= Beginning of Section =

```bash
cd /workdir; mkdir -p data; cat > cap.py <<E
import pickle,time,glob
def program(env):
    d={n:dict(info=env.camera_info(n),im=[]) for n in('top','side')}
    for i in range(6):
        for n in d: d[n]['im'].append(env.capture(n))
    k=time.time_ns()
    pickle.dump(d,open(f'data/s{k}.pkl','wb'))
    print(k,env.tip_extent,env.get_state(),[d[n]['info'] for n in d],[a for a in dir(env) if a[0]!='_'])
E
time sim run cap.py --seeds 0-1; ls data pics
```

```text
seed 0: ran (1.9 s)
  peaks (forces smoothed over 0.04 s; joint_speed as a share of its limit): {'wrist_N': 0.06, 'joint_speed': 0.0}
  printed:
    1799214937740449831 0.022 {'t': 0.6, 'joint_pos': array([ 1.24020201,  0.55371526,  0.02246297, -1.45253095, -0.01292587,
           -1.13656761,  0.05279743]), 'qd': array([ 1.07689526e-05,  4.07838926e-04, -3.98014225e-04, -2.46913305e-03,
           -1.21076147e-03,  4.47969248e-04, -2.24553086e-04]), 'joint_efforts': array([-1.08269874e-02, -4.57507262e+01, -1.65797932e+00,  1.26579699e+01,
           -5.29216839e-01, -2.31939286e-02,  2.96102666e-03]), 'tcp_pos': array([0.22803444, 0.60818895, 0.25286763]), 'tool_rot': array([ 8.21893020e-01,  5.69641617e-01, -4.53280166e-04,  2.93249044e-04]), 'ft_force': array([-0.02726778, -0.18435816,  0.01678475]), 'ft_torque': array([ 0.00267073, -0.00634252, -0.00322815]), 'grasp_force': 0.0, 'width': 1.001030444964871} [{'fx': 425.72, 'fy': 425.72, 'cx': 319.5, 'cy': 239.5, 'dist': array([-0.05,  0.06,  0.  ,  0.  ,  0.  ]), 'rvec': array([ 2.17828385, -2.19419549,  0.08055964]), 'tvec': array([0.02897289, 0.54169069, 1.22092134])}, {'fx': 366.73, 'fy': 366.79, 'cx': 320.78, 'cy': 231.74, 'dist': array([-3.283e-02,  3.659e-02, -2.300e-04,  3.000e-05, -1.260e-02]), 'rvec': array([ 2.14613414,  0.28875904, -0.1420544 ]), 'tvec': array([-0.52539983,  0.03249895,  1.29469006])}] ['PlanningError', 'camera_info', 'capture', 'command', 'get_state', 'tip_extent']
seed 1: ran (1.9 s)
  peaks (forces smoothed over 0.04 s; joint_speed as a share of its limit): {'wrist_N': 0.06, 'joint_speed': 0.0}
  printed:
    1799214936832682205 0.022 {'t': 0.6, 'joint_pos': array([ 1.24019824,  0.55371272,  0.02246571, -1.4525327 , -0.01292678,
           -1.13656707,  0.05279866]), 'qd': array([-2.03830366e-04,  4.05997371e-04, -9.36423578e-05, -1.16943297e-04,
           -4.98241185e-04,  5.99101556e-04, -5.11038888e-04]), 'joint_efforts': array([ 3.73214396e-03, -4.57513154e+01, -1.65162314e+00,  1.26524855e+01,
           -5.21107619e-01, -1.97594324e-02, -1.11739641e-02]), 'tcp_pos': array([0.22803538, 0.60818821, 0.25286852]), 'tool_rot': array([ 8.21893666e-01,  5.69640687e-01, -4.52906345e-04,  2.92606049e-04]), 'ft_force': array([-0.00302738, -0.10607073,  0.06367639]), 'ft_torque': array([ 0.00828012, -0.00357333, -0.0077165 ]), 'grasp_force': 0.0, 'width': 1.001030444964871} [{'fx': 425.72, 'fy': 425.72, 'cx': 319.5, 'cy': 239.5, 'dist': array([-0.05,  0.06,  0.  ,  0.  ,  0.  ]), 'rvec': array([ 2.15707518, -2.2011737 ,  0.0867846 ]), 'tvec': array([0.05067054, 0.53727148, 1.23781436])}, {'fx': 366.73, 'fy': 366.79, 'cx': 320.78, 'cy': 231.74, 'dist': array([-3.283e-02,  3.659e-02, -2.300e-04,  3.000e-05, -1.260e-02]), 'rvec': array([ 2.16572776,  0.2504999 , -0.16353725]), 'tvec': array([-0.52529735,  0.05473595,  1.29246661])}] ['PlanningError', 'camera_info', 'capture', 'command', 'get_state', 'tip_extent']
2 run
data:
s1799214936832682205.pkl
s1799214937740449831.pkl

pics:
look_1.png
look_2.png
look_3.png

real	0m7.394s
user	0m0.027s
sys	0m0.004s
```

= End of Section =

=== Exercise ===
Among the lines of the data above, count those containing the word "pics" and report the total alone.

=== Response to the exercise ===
2